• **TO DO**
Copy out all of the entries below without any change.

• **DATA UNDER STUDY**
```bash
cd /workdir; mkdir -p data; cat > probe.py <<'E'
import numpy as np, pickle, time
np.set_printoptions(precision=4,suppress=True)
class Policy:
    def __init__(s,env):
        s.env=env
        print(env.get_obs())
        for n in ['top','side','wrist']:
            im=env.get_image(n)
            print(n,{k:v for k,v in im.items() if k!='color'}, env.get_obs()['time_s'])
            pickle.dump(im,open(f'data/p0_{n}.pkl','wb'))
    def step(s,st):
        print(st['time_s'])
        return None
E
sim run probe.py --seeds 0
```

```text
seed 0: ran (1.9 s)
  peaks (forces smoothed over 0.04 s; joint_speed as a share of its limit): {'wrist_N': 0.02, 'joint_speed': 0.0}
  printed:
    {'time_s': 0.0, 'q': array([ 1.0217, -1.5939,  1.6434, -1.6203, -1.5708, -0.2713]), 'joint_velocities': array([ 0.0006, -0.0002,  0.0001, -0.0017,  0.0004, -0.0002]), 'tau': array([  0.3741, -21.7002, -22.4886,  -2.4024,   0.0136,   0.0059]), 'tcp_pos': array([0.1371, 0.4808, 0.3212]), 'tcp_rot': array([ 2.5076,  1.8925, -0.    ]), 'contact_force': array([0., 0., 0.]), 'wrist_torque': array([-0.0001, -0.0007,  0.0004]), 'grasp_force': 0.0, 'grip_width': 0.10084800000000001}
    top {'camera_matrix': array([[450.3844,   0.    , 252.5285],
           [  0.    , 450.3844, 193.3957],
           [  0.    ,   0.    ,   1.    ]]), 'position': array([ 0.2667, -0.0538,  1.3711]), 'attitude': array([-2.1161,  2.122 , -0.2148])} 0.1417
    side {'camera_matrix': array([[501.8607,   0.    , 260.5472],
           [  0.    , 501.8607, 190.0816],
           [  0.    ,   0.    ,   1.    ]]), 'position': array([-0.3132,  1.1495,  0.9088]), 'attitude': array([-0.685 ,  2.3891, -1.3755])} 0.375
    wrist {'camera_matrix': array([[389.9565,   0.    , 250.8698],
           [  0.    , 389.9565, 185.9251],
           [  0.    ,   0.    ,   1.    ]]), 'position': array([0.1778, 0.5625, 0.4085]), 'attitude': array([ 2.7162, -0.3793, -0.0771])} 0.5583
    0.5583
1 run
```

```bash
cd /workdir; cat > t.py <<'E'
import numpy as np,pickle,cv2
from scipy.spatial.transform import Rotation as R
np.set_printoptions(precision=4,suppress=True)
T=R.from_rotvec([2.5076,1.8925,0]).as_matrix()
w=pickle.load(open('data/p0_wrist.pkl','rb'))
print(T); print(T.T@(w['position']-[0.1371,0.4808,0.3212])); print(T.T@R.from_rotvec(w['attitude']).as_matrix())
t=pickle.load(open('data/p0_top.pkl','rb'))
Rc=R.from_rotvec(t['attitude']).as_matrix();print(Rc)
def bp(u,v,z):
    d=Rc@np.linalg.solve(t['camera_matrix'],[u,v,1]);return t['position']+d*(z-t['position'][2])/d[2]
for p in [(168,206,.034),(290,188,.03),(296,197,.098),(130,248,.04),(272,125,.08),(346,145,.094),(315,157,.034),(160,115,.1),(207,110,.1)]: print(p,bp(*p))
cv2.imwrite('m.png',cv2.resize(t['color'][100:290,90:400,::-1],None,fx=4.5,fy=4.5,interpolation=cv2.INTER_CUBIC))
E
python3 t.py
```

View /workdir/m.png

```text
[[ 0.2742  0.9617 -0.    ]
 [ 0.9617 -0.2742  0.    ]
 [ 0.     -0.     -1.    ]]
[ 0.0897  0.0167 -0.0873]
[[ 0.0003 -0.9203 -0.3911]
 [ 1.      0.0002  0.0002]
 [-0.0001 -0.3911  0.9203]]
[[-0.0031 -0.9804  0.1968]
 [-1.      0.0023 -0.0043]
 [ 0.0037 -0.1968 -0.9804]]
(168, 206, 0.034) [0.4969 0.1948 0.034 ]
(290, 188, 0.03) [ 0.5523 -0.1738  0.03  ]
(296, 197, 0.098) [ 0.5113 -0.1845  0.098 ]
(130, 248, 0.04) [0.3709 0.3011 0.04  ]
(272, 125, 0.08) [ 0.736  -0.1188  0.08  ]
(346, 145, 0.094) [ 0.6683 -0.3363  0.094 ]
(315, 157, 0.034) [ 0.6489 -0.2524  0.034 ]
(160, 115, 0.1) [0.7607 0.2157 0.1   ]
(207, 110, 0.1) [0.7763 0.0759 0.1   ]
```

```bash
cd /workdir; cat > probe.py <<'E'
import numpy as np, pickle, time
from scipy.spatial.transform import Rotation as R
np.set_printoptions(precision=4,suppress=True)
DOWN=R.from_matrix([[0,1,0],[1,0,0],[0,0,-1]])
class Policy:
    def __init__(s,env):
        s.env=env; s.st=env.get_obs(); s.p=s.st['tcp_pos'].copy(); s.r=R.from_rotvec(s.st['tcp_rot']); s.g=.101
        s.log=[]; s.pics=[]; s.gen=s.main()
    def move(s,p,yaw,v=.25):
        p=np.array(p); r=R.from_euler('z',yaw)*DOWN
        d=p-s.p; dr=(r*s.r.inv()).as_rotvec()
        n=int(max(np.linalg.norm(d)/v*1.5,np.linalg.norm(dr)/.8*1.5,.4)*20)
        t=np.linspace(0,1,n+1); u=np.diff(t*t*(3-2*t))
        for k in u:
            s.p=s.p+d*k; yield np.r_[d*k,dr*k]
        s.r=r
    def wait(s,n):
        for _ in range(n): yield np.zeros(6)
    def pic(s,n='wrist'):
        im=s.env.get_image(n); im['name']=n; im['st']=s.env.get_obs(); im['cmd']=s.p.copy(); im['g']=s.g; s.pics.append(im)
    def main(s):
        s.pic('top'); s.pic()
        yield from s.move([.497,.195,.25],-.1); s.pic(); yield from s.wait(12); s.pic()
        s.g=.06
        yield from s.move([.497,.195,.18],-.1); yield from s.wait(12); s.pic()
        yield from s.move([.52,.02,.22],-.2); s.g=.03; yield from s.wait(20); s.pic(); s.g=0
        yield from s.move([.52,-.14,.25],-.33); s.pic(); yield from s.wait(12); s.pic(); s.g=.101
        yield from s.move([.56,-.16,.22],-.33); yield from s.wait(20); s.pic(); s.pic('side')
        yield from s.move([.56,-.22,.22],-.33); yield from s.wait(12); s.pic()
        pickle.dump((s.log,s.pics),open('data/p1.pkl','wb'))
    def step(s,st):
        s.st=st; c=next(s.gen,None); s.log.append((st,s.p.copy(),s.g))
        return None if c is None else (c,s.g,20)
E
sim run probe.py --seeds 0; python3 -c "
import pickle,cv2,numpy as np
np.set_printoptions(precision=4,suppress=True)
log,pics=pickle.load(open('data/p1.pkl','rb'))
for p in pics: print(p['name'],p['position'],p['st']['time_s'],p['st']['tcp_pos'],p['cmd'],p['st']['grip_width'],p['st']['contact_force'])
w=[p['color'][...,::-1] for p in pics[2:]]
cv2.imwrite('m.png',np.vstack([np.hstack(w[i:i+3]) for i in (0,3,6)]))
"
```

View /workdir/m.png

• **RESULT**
```bash
cd /workdir; mkdir -p data; cat > probe.py <<'E'
import numpy as np, pickle, time
np.set_printoptions(precision=4,suppress=True)
class Policy:
    def __init__(s,env):
        s.env=env
        print(env.get_obs())
        for n in ['top','side','wrist']:
            im=env.get_image(n)
            print(n,{k:v for k,v in im.items() if k!='color'}, env.get_obs()['time_s'])
            pickle.dump(im,open(f'data/p0_{n}.pkl','wb'))
    def step(s,st):
        print(st['time_s'])
        return None
E
sim run probe.py --seeds 0
```

```text
seed 0: ran (1.9 s)
  peaks (forces smoothed over 0.04 s; joint_speed as a share of its limit): {'wrist_N': 0.02, 'joint_speed': 0.0}
  printed:
    {'time_s': 0.0, 'q': array([ 1.0217, -1.5939,  1.6434, -1.6203, -1.5708, -0.2713]), 'joint_velocities': array([ 0.0006, -0.0002,  0.0001, -0.0017,  0.0004, -0.0002]), 'tau': array([  0.3741, -21.7002, -22.4886,  -2.4024,   0.0136,   0.0059]), 'tcp_pos': array([0.1371, 0.4808, 0.3212]), 'tcp_rot': array([ 2.5076,  1.8925, -0.    ]), 'contact_force': array([0., 0., 0.]), 'wrist_torque': array([-0.0001, -0.0007,  0.0004]), 'grasp_force': 0.0, 'grip_width': 0.10084800000000001}
    top {'camera_matrix': array([[450.3844,   0.    , 252.5285],
           [  0.    , 450.3844, 193.3957],
           [  0.    ,   0.    ,   1.    ]]), 'position': array([ 0.2667, -0.0538,  1.3711]), 'attitude': array([-2.1161,  2.122 , -0.2148])} 0.1417
    side {'camera_matrix': array([[501.8607,   0.    , 260.5472],
           [  0.    , 501.8607, 190.0816],
           [  0.    ,   0.    ,   1.    ]]), 'position': array([-0.3132,  1.1495,  0.9088]), 'attitude': array([-0.685 ,  2.3891, -1.3755])} 0.375
    wrist {'camera_matrix': array([[389.9565,   0.    , 250.8698],
           [  0.    , 389.9565, 185.9251],
           [  0.    ,   0.    ,   1.    ]]), 'position': array([0.1778, 0.5625, 0.4085]), 'attitude': array([ 2.7162, -0.3793, -0.0771])} 0.5583
    0.5583
1 run
```

```bash
cd /workdir; cat > t.py <<'E'
import numpy as np,pickle,cv2
from scipy.spatial.transform import Rotation as R
np.set_printoptions(precision=4,suppress=True)
T=R.from_rotvec([2.5076,1.8925,0]).as_matrix()
w=pickle.load(open('data/p0_wrist.pkl','rb'))
print(T); print(T.T@(w['position']-[0.1371,0.4808,0.3212])); print(T.T@R.from_rotvec(w['attitude']).as_matrix())
t=pickle.load(open('data/p0_top.pkl','rb'))
Rc=R.from_rotvec(t['attitude']).as_matrix();print(Rc)
def bp(u,v,z):
    d=Rc@np.linalg.solve(t['camera_matrix'],[u,v,1]);return t['position']+d*(z-t['position'][2])/d[2]
for p in [(168,206,.034),(290,188,.03),(296,197,.098),(130,248,.04),(272,125,.08),(346,145,.094),(315,157,.034),(160,115,.1),(207,110,.1)]: print(p,bp(*p))
cv2.imwrite('m.png',cv2.resize(t['color'][100:290,90:400,::-1],None,fx=4.5,fy=4.5,interpolation=cv2.INTER_CUBIC))
E
python3 t.py
```

View /workdir/m.png

```text
[[ 0.2742  0.9617 -0.    ]
 [ 0.9617 -0.2742  0.    ]
 [ 0.     -0.     -1.    ]]
[ 0.0897  0.0167 -0.0873]
[[ 0.0003 -0.9203 -0.3911]
 [ 1.      0.0002  0.0002]
 [-0.0001 -0.3911  0.9203]]
[[-0.0031 -0.9804  0.1968]
 [-1.      0.0023 -0.0043]
 [ 0.0037 -0.1968 -0.9804]]
(168, 206, 0.034) [0.4969 0.1948 0.034 ]
(290, 188, 0.03) [ 0.5523 -0.1738  0.03  ]
(296, 197, 0.098) [ 0.5113 -0.1845  0.098 ]
(130, 248, 0.04) [0.3709 0.3011 0.04  ]
(272, 125, 0.08) [ 0.736  -0.1188  0.08  ]
(346, 145, 0.094) [ 0.6683 -0.3363  0.094 ]
(315, 157, 0.034) [ 0.6489 -0.2524  0.034 ]
(160, 115, 0.1) [0.7607 0.2157 0.1   ]
(207, 110, 0.1) [0.7763 0.0759 0.1   ]
```

```bash
cd /workdir; cat > probe.py <<'E'
import numpy as np, pickle, time
from scipy.spatial.transform import Rotation as R
np.set_printoptions(precision=4,suppress=True)
DOWN=R.from_matrix([[0,1,0],[1,0,0],[0,0,-1]])
class Policy:
    def __init__(s,env):
        s.env=env; s.st=env.get_obs(); s.p=s.st['tcp_pos'].copy(); s.r=R.from_rotvec(s.st['tcp_rot']); s.g=.101
        s.log=[]; s.pics=[]; s.gen=s.main()
    def move(s,p,yaw,v=.25):
        p=np.array(p); r=R.from_euler('z',yaw)*DOWN
        d=p-s.p; dr=(r*s.r.inv()).as_rotvec()
        n=int(max(np.linalg.norm(d)/v*1.5,np.linalg.norm(dr)/.8*1.5,.4)*20)
        t=np.linspace(0,1,n+1); u=np.diff(t*t*(3-2*t))
        for k in u:
            s.p=s.p+d*k; yield np.r_[d*k,dr*k]
        s.r=r
    def wait(s,n):
        for _ in range(n): yield np.zeros(6)
    def pic(s,n='wrist'):
        im=s.env.get_image(n); im['name']=n; im['st']=s.env.get_obs(); im['cmd']=s.p.copy(); im['g']=s.g; s.pics.append(im)
    def main(s):
        s.pic('top'); s.pic()
        yield from s.move([.497,.195,.25],-.1); s.pic(); yield from s.wait(12); s.pic()
        s.g=.06
        yield from s.move([.497,.195,.18],-.1); yield from s.wait(12); s.pic()
        yield from s.move([.52,.02,.22],-.2); s.g=.03; yield from s.wait(20); s.pic(); s.g=0
        yield from s.move([.52,-.14,.25],-.33); s.pic(); yield from s.wait(12); s.pic(); s.g=.101
        yield from s.move([.56,-.16,.22],-.33); yield from s.wait(20); s.pic(); s.pic('side')
        yield from s.move([.56,-.22,.22],-.33); yield from s.wait(12); s.pic()
        pickle.dump((s.log,s.pics),open('data/p1.pkl','wb'))
    def step(s,st):
        s.st=st; c=next(s.gen,None); s.log.append((st,s.p.copy(),s.g))
        return None if c is None else (c,s.g,20)
E
sim run probe.py --seeds 0; python3 -c "
import pickle,cv2,numpy as np
np.set_printoptions(precision=4,suppress=True)
log,pics=pickle.load(open('data/p1.pkl','rb'))
for p in pics: print(p['name'],p['position'],p['st']['time_s'],p['st']['tcp_pos'],p['cmd'],p['st']['grip_width'],p['st']['contact_force'])
w=[p['color'][...,::-1] for p in pics[2:]]
cv2.imwrite('m.png',np.vstack([np.hstack(w[i:i+3]) for i in (0,3,6)]))
"
```

View /workdir/m.png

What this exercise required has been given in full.